Nagorno-Karabakh fighting continues as second truce fails to hold
Clashes between Armenia and Azerbaijan spill into fourth week, with dozens of civilians and hundreds of soldiers killed.
Azerbaijan and Armenia engaged in heavy fighting over the disputed Nagorno-Karabakh region on Monday, with both countries ignoring a renewed truce that was meant to come into effect at the weekend.
The truce was agreed on Saturday after a similar deal brokered by Russia a week earlier failed to halt the worst fighting in the South Caucasus since the 1990s.
In both instances, Armenia and Azerbaijan accused one another of breaking the truce within hours of agreed deadlines.
On Monday, ethnic Armenian officials in Nagorno-Karabakh said Azeri forces were shelling their positions in northern and southern areas of the line of contact that divides them.
They recorded another 19 casualties among their troops, pushing the military death toll to 729 since fighting with Azeri forces erupted on September 27; 36 ethnic Armenian civilians have died.
Azerbaijan does not disclose its military casualties; 60 Azeri civilians had so far died.
The Azeri defence ministry said Armenian forces had shelled its positions in the Garanboy, Terter and Aghdam regions of Azerbaijan overnight and said the Agjebedin region was being shelled on Monday morning.
The reports could not immediately be verified.
Azerbaijani President Ilham Aliyev accused Armenian forces of violating the truce, and said in a Twitter post there were “dead and wounded due to these heinous actions”.
More than 1,000 people have been killed since fighting began on September 27, including hundreds of soldiers and dozens of civilians.
Nagorno-Karabakh is inside Azerbaijan but has been controlled by Armenia-backed troops for more than 25 years.
The failure to halt renewed fighting has raised fears of all-out war and humanitarian crisis, while the conflict puts fresh strain on ties between Turkey, which strongly backs Azerbaijan, and its Western allies in NATO.
While Turkey has called for a ceasefire, countries such as France and Germany have criticised Ankara for its fervent and vocal support of Baku in the fight.
Russia, which has a defence pact with Armenia and sells weapons to both rival countries, could also be at risk of being embroiled into a regional war.
During the night, the Armenian armed forces had subjected the #Goranboy, #Terter, and #Aghdam regions to mortar and artillery fire.
Since this morning, #Aghjabedi region has been under fire.#StopArmenianOccupation #StopArmenianTerror#ArmenianTerrorism #KarabakhisAzerbaijan
— Azerbaijan MOD (@wwwmodgovaz) October 19, 2020
The first truce brokered in Moscow earlier this month was aimed at letting the sides swap detainees and bodies of those killed in the clashes, but it had little effect on the fighting around the enclave.
The latest truce was announced after Russian Foreign Minister Sergey Lavrov talked to his Armenian and Azeri counterparts by telephone and called on sides to observe the truce that he mediated a week ago.
On morning of Oct 18, Azerbaijani armed forces launched large-scale attack on southern front.
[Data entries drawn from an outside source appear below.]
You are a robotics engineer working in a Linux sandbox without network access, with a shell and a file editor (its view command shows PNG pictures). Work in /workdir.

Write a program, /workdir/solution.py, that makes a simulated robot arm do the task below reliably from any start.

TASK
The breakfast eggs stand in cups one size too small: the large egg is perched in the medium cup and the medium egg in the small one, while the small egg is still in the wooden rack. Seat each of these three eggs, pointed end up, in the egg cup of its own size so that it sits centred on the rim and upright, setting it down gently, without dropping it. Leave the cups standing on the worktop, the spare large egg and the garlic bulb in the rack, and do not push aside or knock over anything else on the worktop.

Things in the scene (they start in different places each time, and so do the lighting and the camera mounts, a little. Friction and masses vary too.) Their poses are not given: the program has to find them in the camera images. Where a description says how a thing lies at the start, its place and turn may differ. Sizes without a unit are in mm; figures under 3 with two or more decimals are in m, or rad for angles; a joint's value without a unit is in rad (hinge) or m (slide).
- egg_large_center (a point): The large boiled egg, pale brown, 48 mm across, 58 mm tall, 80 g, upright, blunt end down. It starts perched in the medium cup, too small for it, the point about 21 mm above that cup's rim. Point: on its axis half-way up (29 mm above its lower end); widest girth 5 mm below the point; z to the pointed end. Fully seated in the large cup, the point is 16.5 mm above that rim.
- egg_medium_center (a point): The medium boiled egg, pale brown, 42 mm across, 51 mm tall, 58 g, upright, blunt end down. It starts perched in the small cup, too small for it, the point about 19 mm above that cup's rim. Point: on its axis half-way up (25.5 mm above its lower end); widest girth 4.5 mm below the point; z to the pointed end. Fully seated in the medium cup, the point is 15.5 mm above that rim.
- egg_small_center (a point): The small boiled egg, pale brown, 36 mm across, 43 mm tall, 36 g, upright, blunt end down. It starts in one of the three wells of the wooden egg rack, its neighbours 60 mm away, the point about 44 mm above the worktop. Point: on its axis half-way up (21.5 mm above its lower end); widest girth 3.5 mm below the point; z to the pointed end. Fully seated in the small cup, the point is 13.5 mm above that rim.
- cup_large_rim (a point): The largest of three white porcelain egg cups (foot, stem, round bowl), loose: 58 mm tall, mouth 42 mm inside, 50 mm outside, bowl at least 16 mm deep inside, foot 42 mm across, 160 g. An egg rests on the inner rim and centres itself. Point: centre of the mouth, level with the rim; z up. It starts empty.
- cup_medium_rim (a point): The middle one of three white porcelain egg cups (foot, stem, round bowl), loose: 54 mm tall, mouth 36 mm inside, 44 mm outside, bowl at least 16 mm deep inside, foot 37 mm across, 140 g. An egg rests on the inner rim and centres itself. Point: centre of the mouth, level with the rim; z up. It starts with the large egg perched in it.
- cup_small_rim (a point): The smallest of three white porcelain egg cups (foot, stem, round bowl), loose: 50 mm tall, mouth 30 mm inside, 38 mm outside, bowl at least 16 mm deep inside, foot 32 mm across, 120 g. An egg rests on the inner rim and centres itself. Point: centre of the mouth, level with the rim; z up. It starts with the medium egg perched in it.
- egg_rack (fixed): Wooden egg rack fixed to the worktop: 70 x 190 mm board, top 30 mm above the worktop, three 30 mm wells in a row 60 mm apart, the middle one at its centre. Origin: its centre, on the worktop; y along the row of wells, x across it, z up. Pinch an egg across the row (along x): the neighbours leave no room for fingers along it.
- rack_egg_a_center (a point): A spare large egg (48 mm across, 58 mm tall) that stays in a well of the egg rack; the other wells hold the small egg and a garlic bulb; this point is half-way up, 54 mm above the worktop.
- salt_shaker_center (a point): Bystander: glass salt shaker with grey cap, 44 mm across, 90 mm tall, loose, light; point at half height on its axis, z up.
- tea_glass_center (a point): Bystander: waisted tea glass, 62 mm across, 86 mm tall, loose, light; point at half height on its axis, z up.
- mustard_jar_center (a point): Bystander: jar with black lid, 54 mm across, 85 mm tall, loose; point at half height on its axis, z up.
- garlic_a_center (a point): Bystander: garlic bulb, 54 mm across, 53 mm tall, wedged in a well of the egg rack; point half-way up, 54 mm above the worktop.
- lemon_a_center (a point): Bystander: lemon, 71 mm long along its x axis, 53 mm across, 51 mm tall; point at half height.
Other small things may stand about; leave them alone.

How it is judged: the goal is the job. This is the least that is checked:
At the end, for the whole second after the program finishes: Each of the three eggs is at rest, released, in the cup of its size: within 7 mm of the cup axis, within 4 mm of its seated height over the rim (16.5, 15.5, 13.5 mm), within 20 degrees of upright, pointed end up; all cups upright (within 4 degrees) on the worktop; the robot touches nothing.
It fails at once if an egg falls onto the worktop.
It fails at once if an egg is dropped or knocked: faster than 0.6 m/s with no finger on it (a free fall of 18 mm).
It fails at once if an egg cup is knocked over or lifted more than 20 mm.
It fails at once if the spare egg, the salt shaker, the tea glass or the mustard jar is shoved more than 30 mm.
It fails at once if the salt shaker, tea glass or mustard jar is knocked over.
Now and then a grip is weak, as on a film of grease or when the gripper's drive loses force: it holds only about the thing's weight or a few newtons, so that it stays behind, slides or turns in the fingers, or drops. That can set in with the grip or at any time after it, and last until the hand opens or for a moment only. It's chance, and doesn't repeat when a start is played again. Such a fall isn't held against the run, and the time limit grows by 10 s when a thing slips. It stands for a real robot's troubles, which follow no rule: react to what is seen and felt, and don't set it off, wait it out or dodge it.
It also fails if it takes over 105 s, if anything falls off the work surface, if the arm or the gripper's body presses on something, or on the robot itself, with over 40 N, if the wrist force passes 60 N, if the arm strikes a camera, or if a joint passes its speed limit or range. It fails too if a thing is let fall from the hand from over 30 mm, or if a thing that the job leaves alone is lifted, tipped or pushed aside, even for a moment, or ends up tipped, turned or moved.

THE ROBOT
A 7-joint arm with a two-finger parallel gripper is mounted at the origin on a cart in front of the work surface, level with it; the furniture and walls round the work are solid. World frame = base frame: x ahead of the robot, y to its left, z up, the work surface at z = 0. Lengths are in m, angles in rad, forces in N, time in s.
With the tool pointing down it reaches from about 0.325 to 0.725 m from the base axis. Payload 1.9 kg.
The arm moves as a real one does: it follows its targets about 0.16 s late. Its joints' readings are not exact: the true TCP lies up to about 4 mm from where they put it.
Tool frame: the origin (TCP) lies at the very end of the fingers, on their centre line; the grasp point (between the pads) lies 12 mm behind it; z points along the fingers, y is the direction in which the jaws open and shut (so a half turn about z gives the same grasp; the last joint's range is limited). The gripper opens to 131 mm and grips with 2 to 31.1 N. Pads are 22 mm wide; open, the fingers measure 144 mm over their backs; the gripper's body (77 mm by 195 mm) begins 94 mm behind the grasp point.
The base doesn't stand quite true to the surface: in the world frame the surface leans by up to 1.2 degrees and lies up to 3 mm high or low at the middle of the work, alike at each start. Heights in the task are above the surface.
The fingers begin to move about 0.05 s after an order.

This is second ceasefire agreement that #Azerbaijan does not want or is unable to implement, at the same time manipulating intl community & first & foremost @OSCE MGCC countries. pic.twitter.com/2a7EuwhSoL
— MFA of Armenia🇦🇲 (@MFAofArmenia) October 19, 2020
Russia, France and the United States jointly chair a body called the Minsk Group, which has attempted to help resolve the conflict under the umbrella of the Organization for Security and Co-operation in Europe (OSCE).
UN chief Antonio Guterres on Sunday called on Armenia and Azerbaijan to “fully abide” by the new truce, his spokesman said.